Um nicht missverstanden zu werden: Der Filmproduzent Harvey Weinstein ist gewiss kein Unschuldsengel. Aber warum bricht diese Lawine an Anschuldigungen erst jetzt los, warum kommen einige Frauen erst nach Jahren damit heraus? Weil die Hemmschwelle so hoch ist, so die offizielle und politisch korrekte Deutung. 

Böse Spekulation: Ganz sicher haben einige Frauen ganz bewusst mitgemacht um mit diesem Kalkül Karriere zu machen. Wenn dann noch die amerikanische Popsängerin Miley Cyrus, die sich in einem berühmten Musikvideo zwischen die Beine fasst, hinausposaunt: „Den Körper als Währung und Ware einsetzen“, könnte an dieser bösen Spekulation mehr als ein Körnchen Wahrheit dran sein. Und dann kommen Frauen in die Machtposition, die sie nun haben. Erst in diesen Machtpositionen haben sie den Mumm, Anklage zu erheben. Das Ethikkrönchen auf die botoxgeglättete Stirn gibt’s gratis. 

Zweite böse Spekulation: Folgt man dem „Spiegel“-Redakteur Jan Fleischhauer („Unter Linken“) sollen Frauen die erfolgreichste Opfergruppe der Welt sein. Die Erfüllung der Sehnsucht, Traumaopfer zu sein, bietet nicht nur eine regressive Aufteilung der Welt in Gut und Böse, in Opfer und Täter, sondern auch Aufmerksamkeit, Mitleid, Trost und – finanzielle Entschädigung. 

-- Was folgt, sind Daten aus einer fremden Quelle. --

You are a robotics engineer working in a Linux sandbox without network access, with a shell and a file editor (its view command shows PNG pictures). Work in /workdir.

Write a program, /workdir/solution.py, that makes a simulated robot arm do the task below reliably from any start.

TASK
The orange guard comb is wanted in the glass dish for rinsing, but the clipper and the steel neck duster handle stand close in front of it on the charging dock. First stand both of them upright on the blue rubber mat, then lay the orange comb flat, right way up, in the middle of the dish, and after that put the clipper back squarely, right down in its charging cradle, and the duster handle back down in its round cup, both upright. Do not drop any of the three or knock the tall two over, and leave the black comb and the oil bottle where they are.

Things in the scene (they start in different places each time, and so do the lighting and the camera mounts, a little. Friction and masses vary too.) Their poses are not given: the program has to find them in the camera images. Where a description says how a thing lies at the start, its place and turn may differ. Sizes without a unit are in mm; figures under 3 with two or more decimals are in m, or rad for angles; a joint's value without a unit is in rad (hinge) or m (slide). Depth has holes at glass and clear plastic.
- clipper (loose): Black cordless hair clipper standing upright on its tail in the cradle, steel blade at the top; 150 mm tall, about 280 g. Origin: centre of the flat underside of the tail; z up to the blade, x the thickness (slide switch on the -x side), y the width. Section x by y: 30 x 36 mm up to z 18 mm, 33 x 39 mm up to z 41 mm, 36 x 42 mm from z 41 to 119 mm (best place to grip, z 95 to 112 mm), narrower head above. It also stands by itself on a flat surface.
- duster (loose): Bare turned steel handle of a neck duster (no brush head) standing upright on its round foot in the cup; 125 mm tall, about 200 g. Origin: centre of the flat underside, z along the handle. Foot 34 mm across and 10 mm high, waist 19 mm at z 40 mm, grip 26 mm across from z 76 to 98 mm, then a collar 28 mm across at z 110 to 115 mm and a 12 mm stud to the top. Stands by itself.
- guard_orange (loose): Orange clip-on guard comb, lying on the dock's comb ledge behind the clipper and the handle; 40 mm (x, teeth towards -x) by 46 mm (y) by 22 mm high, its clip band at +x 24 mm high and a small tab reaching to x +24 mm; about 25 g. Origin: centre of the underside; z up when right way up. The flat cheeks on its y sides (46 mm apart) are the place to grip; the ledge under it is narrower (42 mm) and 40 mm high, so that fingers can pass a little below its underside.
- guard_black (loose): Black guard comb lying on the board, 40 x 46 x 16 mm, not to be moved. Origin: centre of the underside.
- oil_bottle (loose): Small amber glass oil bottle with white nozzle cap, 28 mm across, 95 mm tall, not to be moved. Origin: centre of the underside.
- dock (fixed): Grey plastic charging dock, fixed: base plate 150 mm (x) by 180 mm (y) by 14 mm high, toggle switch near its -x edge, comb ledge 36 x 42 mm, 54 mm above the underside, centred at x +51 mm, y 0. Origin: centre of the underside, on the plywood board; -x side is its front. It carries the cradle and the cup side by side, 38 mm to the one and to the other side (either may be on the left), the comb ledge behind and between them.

Raus aus den bösen Spekulationen und wieder hinein in die Wirklichkeit. Diese führte mich einen Tag nach dem Albtraum erneut in die Buchhandlung. Im Bereich Zeitschriften sah man eine Eindeutigkeit, die fernab aller Spekulationen war. Auf dem Titelblatt vom „Spiegel“ war zu lesen: „Aufwachen! Warum China schon jetzt Weltmacht Nummer 1 ist – ein Weckruf für den Westen.“ Weckruf impliziert einen schlafenden oder zumindest dösenden Westen, der nicht bei vollem Bewusstsein ist. Warum? Die Antwort lieferte der direkt daneben liegende Stern, wo auf dem Titelblatt die forsche Kabarettistin Caroline Kebekus zitiert wurde: „Sexismus im Job? Kenne ich“ und weiter „Warum die Debatte jetzt weitergehen muss: Frauen aus ganz Deutschland brechen ihr Schweigen.“

Keine böse Spekulation: Die Debatte muss allein schon deswegen weitergehen, weil jeder halbwegs glaubhaft konstruierte Missstand oder noch besser Skandal für die aufdeckende Zeitschrift eine Gelddruckmaschine ist. Unabhängig davon: Es sind genau diese von Fakten völlig losgelöste Debatten, mit denen der Westen sich selbst im Weg steht. Befindlichkeitsstörungen und Luxusprobleme, wie Gender, Ampelmännchen, Ampelweibchen, Streit um Unisex-Toiletten, Sprachregelungen, wie das Binnen-I, ad infinitum. 

Diese Diskurse, losgetreten von lautstarken und schrillen Minderheiten, rauben dem Wes-ten und Europa als Ursprungskontinent von Aufklärung, Rationalität und Wissenschaft den Verstand. Diese grenzenlose Thematisierungswut mit letztlich Tiffeltöffelkram kann fatale Folgen haben bis hin zum kulturellen Suizid. Auf dem Weg dorthin werden Europa subjektzentristische Nabelschauen à la „#MeToo“ und Gender begleiten. Schon der Dichterfürst Goethe hatte vor zwei Jahrhunderten die Problematik dieser Nabelschauen erkannt: „Alle im Rückschreiten und in der Auflösung begriffenen Epochen sind subjektiv, dagegen aber haben alle vorschreitenden Epochen eine objektive Richtung.“


Der Autor arbeitet als Arzt für Neurologie, Psychiatrie, Psychotherapie in Krefeld. 2017 erschien sein Buch „Albtraum Grenzenlosigkeit” (Solibro Verlag).